In Michalsky Unemployment Compensation Case, 163 Pa Super 436 (62 A2d 113), the court affirmed an order denying compensation under the Pennsylvania statute to an employee who was sent to jail for not paying alimony. It was held in substance that the employee had voluntarily separated himself from his employment and was not entitled to the benefits of the act. In reaching its conclusion the court referred with approval to the prior decision in Department of Labor and Industry v. Unemployment Compensation Board of Review, supra, stating (p 439) that one who "has become unemployed by reason of his conviction and imprisonment for crime is ineligible for unemployment benefits." Among other decisions relating to statutory disqualification for compensation when the unemployment is not involuntary are Beaman v. Bench, 75 Ariz 345 (256 P2d 721), and Anson v. Fisher Amusement Corporation (December, 1958), 254 Minn 93 (93 NW2d 815).

*676 Counsel have called attention to the decision of this Court in Copper Range Company v. Unemployment Compensation Commission, 320 Mich. 460. In that case the employer, claiming to be faced with financial difficulties, sought to obtain the consent of its employees to a reduction in wages. The proposition was submitted to the bargaining committee of the union representing the employees, but was rejected by vote of members of the union. Thereafter the company ceased operations. It may be noted that the company proposal in effect contemplated a modification or partial abrogation of the contract, previously executed, governing its relations with the employees. Under these circumstances this Court declined to hold that the employees were disqualified from receiving unemployment compensation, such conclusion being based on the fact that said employees had continued to work as long as work was available to them, and that the rejection of the company's proposal did not constitute a voluntary separation from their employment. Under the facts involved the decision is not in point in the present controversy. The same situation obtains with reference to the case of Tucker v. American Smelting & Refining Co., 189 Md 250 (55 A2d 692), which involved issues arising from a labor dispute.

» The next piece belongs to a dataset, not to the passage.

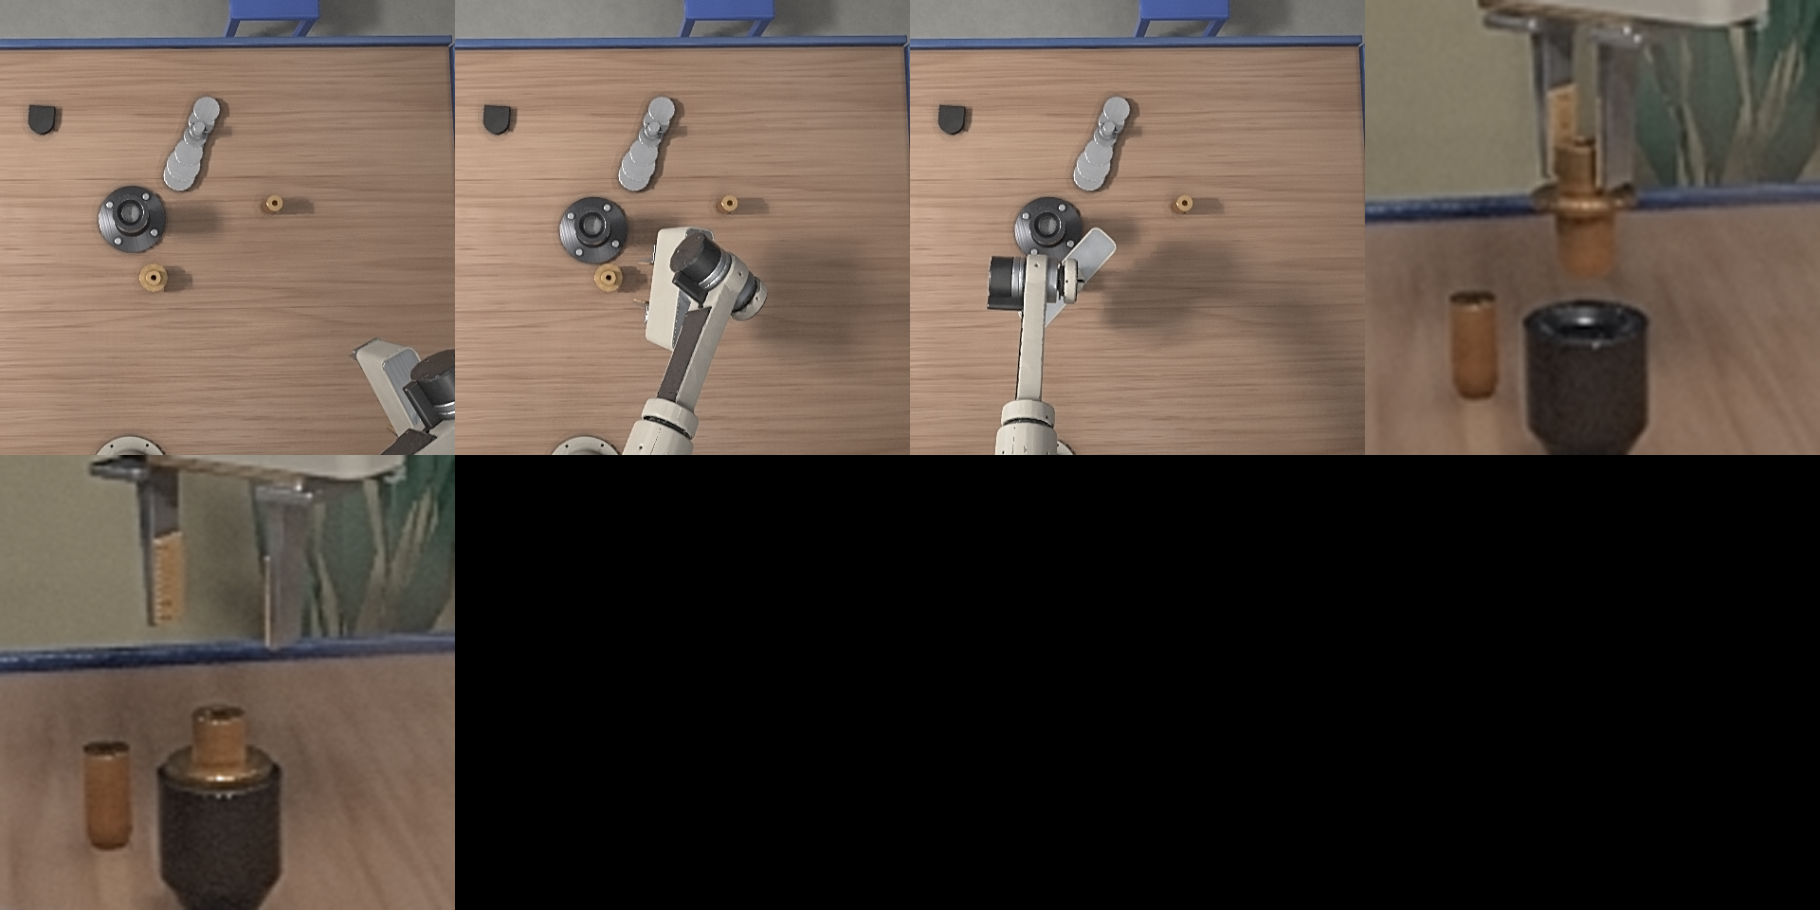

The denial of compensation in the instant case is in accord with the interpretation of the statute by the defendant appeal board in prior decisions and with circuit court rulings on appeal. It is also in accord with the rulings of administrative bodies and of courts in other States. The generally accepted interpretation of statutory provisions analogous to those of the Michigan act here involved precludes the payment of unemployment benefits to employees who have been convicted of violations of law and required to serve jail or prison sentences by way of penalty. Such separation from employment is properly *677 considered to result from the voluntary act of the employee or employees concerned, and as such within the purview of the disability provisions enacted by State legislatures. Such rule should be applied in the instant case. The Michigan statute may not properly be construed as authorizing payments from the "unemployment reserves" under circumstances of the character here involved. The circuit judge was right in sustaining the order of the defendant appeal board and the judgment entered should be affirmed, but without costs, questions of statutory interpretation being at issue.

VOELKER, J., concurred with CARR, J.

NOTES

[*] CL 1948 and CLS 1956, § 421.1 et seq. (Stat Ann 1950 Rev and Stat Ann 1955 Cum Supp § 17.501 et seq.).

[*] PA 1936 (Ex Sess). No 1, as amended (CL 1948 and CLS 1956, § 421.1 et seq., [Stat Ann 1950 Rev and Stat Ann 1955 Cum Supp § 17.501 et seq.]).

[**] The appeal board was named as a defendant in the writ of certiorari. — REPORTER.